TScan analyzes the T cells of cancer patients who have had exceptional responses to immunotherapy. The biotech said in its IPO filing that its TargetScan technology learns the targets being recognized by T cell receptors (TCRs), providing the company with a TCR/target pair that can be made into a therapeutic candidate. A second technology called ReceptorScan identifies TCRs that are active against targets that have been previously identified and validated. The best TCR candidates identified by both technologies are added to TScan’s collection of TCRs called ImmunoBank.

A TScan therapy is made by obtaining white blood cells from either a patient or a healthy donor. At the company’s manufacturing facility, T cells are isolated and engineered using TCR sequences from ImmunoBank. Those cells are sent back to the hospital and infused into the patient. Those cells are expected to proliferate inside the patient, mounting an anti-tumor response.

TScan’s pipeline spans six programs in both liquid and solid tumors.
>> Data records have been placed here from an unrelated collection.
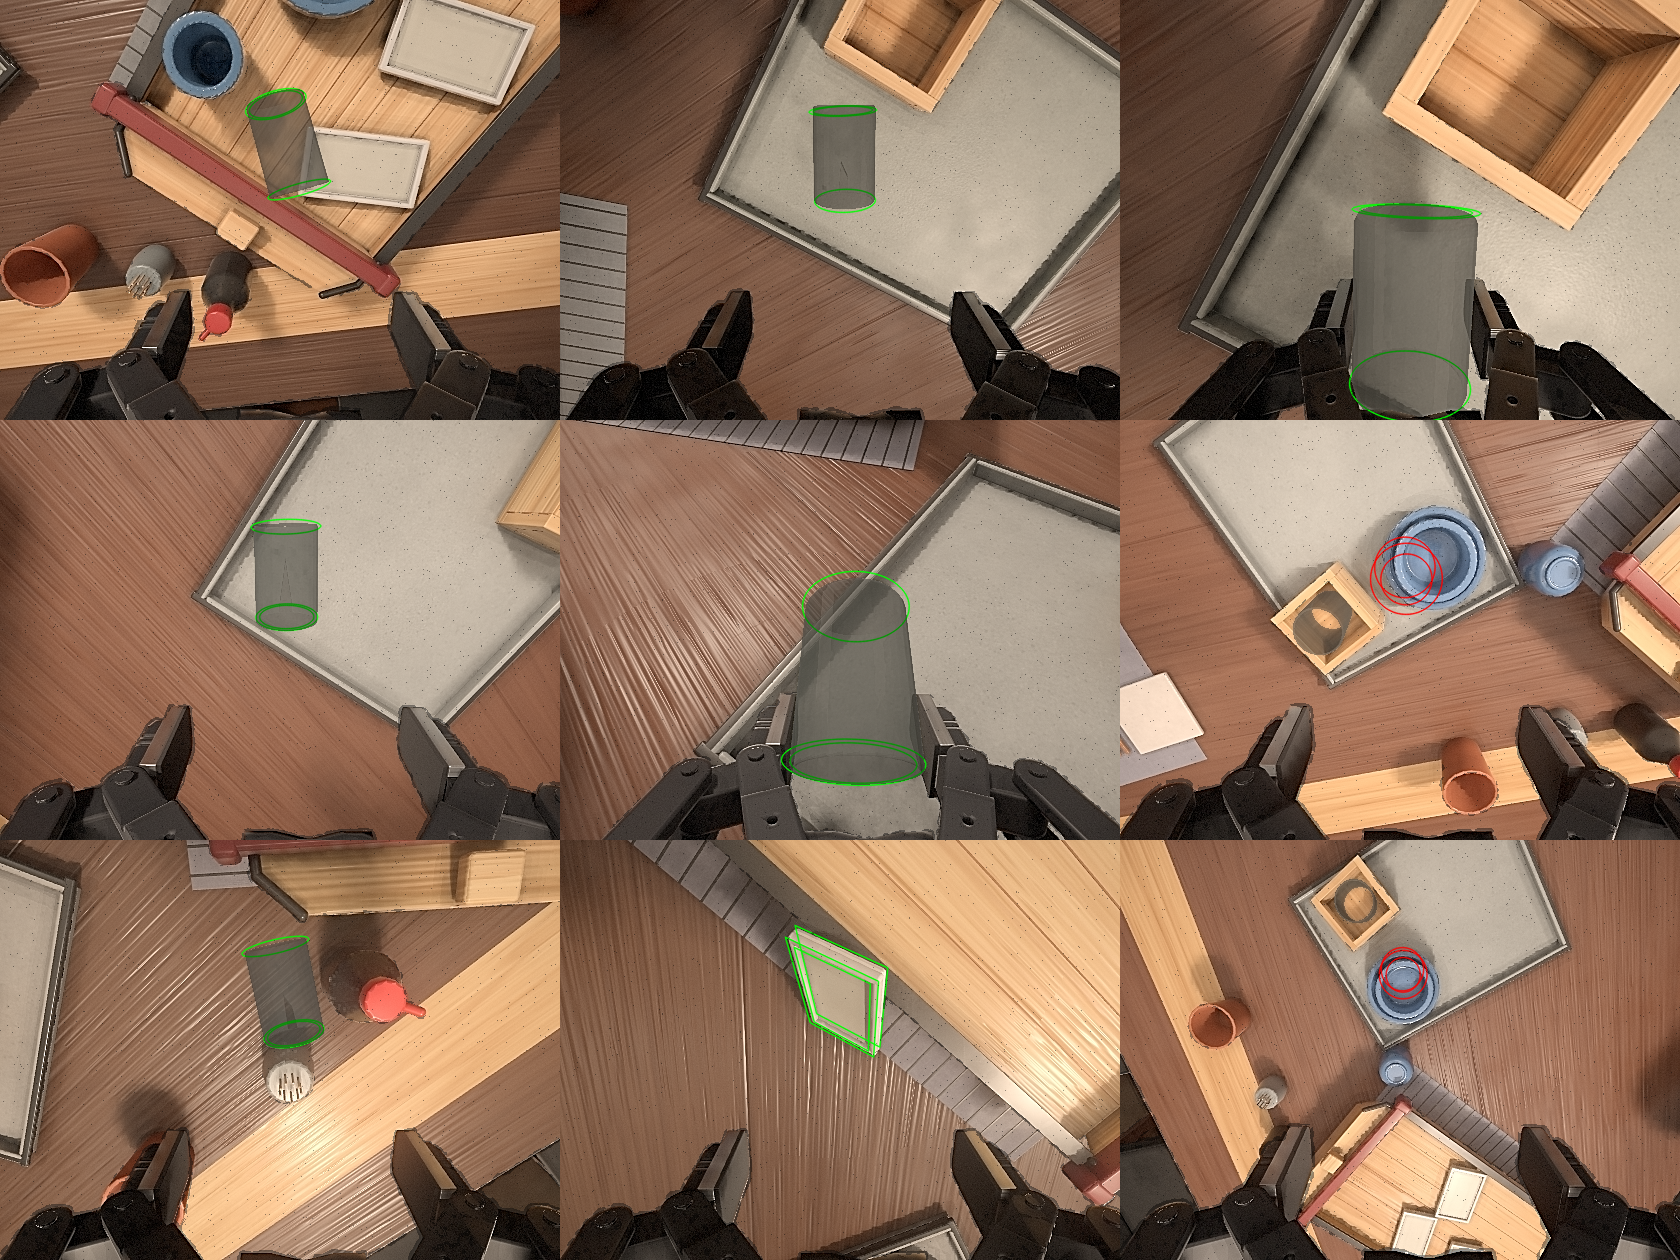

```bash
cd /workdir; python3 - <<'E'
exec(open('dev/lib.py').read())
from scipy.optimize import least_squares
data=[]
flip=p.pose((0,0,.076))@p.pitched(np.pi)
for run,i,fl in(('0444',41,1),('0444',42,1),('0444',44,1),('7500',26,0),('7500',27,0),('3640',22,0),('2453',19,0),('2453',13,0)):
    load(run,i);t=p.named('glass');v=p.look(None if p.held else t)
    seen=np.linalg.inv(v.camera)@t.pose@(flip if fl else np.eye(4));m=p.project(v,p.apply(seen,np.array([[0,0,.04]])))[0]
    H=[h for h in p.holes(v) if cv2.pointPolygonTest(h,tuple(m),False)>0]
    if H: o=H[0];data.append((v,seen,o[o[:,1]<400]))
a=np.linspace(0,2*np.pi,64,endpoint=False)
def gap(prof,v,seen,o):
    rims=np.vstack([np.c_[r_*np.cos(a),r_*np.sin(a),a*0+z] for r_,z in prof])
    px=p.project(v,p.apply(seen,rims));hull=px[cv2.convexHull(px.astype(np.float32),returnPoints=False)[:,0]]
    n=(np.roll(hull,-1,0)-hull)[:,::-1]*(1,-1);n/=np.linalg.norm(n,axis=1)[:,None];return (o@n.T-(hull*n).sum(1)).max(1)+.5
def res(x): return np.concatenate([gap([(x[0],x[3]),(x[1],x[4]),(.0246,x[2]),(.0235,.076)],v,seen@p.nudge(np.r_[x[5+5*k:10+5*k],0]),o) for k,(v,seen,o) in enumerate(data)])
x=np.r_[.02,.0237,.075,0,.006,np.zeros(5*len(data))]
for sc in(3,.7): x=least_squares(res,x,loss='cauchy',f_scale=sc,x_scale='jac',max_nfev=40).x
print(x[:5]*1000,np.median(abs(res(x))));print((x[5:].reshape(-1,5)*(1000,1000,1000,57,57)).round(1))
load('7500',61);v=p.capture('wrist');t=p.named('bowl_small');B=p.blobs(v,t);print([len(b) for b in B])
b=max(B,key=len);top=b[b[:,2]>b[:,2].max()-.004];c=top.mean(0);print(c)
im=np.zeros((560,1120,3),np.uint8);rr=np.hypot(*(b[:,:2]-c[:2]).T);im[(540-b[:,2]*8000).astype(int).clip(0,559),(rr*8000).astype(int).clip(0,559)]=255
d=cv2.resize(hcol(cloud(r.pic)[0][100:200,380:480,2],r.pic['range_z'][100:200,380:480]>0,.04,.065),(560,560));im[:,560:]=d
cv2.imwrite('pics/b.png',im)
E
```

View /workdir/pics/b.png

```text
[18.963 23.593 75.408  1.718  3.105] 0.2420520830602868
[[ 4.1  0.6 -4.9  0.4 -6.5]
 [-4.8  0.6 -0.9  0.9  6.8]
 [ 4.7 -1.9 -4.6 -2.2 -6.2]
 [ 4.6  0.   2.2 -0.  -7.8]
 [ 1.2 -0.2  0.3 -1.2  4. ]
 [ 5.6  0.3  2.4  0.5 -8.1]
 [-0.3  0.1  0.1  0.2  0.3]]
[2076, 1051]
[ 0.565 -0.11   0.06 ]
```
The two most advanced programs are for liquid tumors. TSC-100 and TSC-101 are in development for acute myeloid leukemia, myelodysplastic syndrome, and acute lymphocytic leukemia. The company expects to submit investigational new drug applications to the FDA for both in the fourth quarter of this year.

The solid tumor programs—TSC-200, TSC-201, TSC-202, and TSC-203—are being developed for head and neck, cervical, and anal cancers, as well as non-small cell cancer and melanoma. Those programs are in the lead optimization stage.

Since TScan was founded in 2018, the biotech has raised $160 million, most recently a $100 million Series C round of financing in January. Baker Bros. Advisors is the largest shareholder, with an 18.2% stake after the IPO, according to the prospectus.

TScan plans to spend about $30 million on Phase 1/2 testing of TSC-100, TSC-101, and TSC-102, taking each of them through the completion of the Phase 1 portion of the study and part of the Phase 2 portion. Another $35 million is set aside for bringing three preclinical programs into Phase 1 testing; $25 million is earmarked for developing its discovery-stage programs.